17. It’s pretty good writing fodder. Prominent culture writer Chuck Klosterman grew up in the 400-person town of Wyndmere and got his big break with Fargo Rock City, his debut memoir about growing up as a metalhead in North Dakota. He has gone on to write several more books of essays and fiction, and credits his unique voice with being from Roughrider Country. "Every year there are thousands of new writers coming out of places like New York, and there are a lot less coming out of places like North Dakota," he told a Minnesota newspaper in 2015. “The valuable thing about the writer is their unmatched perspective."

18. It’s the home of the International Peace Garden. In 1932, the United States and Canada established a park as a symbol of peace and cooperation between the two countries. The 3.6-square-mile garden straddles North Dakota and Manitoba. It’s technically part of neither country, so you have to go through border patrol to get back to whatever country you came from—meaning you better bring an ID. 
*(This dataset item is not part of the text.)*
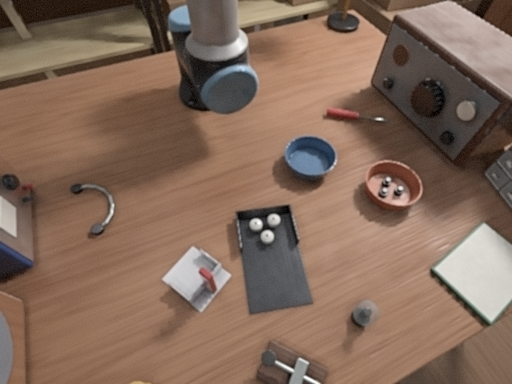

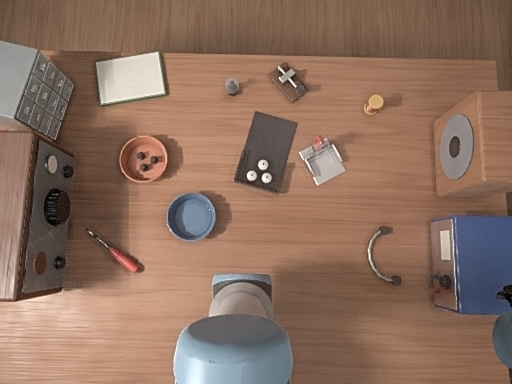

19. It’s where Phil Jackson learned to play basketball. The former championship-winning coach of the Chicago Bulls and Los Angeles Lakers got his start playing varsity basketball at his high school in Williston, North Dakota. The school later named its sports complex after him.  

20. It holds an annual Potato Bowl. The Potato Bowl USA dates back to 1966, when the University of North Dakota’s football coach organized a competition between his team and Idaho State, a team from North Dakota’s rival in potato production. Now the event has expanded to include potato pancake breakfasts, the self-described “World’s Largest French Fry Feed,” and fry eating contests (as well as football). 

21. Yes, it’s cold. The Daily Beast has named three North Dakota cities on its list of “America’s 25 coldest cities.” Grand Forks, Bismarck, and Fargo rank No. 2-4, respectively. 

22. But summer is extreme there, too. The state’s highest temperature on record was set when the town of Steele reached 121° F in July of 1936. 


Sitting Bull around 1885. Image Credit: David Francis Barry via Wikimedia Commons // Public Domain


23. Sitting Bull might be buried there. The Lakota spiritual leader, whose forces defeated General Custer at Little Bighorn (one of the most significant victories of Native Americans against the U.S. Army) was initially buried at Fort Yates, North Dakota, where he was killed in 1890. In the 1950s, a group of businessmen acting with the blessing of some of the chief’s descendants dug up his remains and moved them to Mobridge, South Dakota. But there’s some controversy over whether it was Sitting Bull who was actually exhumed in the middle-of-the-night raid. Some still theorize that the real body of Sitting Bull remains in North Dakota. And to throw a little more mystery in, one Sioux historian claims he was actually buried secretly in Canada.  

24. It has its own state horse breed. The Nokota horse is descended from feral horses that were hemmed in when Theodore Roosevelt National Park was created, accidentally protecting the herds from being killed by ranchers or government agencies that viewed them as competition for grazing livestock. Some of them still run wild in the park, while others have been captured and adopted out. It became the official state horse breed in 1993. 

25. There are more cattle than people. North Dakota has about 1.75 million cattle, and just under 740,000 people, meaning that there are more than two cows for every person in the state.